The restaurant was awarded a Michelin star in the list published in 1999. Locatelli was named the Outstanding London Chef of 2001 at the London Restaurant Awards, but shortly afterwards left the restaurant following disagreements with new head of A–Z Restaurants, Giuliano Lotto. Andrew Needham took over as head chef, having previously been Locatelli's sous chef.

After A–Z Restaurants went into administration in November 2004, Locatelli said that he was interested in purchasing Zafferano. The group, including Zafferano, was sold back to Claudio Pulze with a new partner, John De Stefano. In 2007, Pulze sold his share of the company to De Stefano. The restaurant expanded during the same year and opened a delicatessen.

==Menu==
The restaurant's menu is influenced by the previous restaurants at which Locatelli worked, including The Savoy Hotel and at Olivo, where the menu was centred on Italian peasant foods. It was initially launched with a series of set price menus, with the idea that the menus would be changed on a monthly basis, and the dishes avoid using butter as an ingredient. Only one dish in the original 1995 menu was served with butter — a dish of pappardelle pasta with chicken livers and sage.

Desserts have included strawberries drizzled with 60-year-old balsamic vinegar. The signature dessert is a tiramisu served inside a tuile.
Although saffron fibres are woven into the covers of the bill cover, the process was too expensive to repeat for the covers of the menus.

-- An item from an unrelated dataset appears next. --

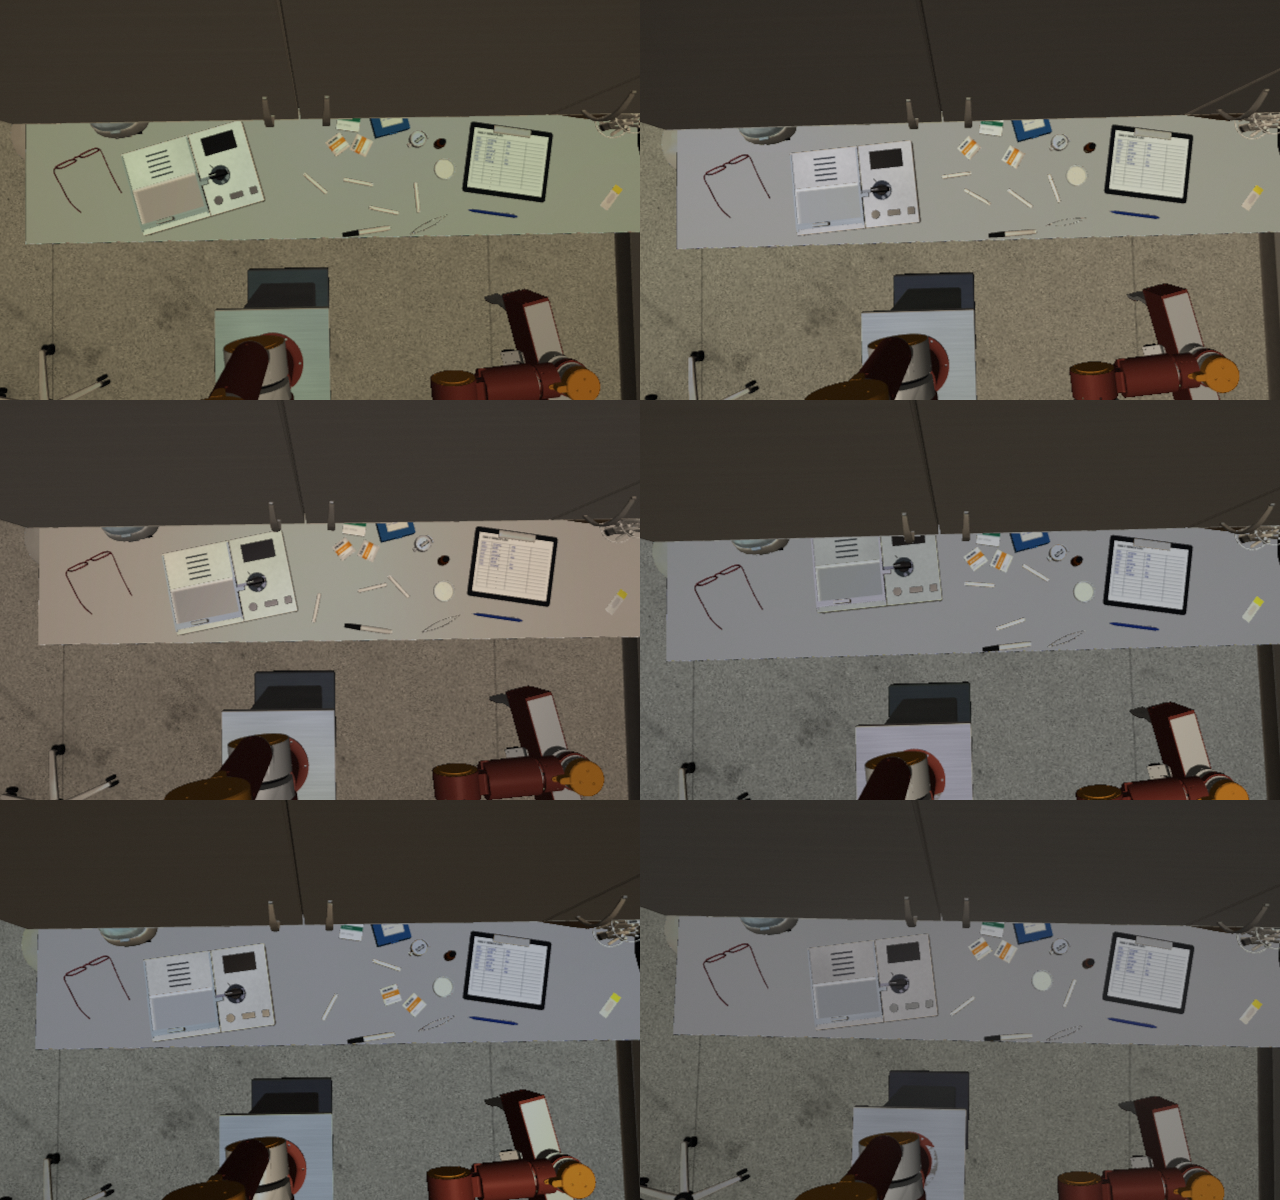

Between 1997 and 2005, the average cost of a meal at the restaurant increased by 65%, from £34 to £56.

==Reception==
Matthew Norman, writing for The Daily Telegraph in 2003, described it as "one of the best restaurants around", although he did criticise the attitude of its staff. In 2013, Time Out wrote that Zafferano "has some way to go to rediscover its glory days". It was awarded three AA Rosettes in 2009. In 2011, the restaurant was named 55th in the list of the top restaurants in the UK by The Good Food Guide.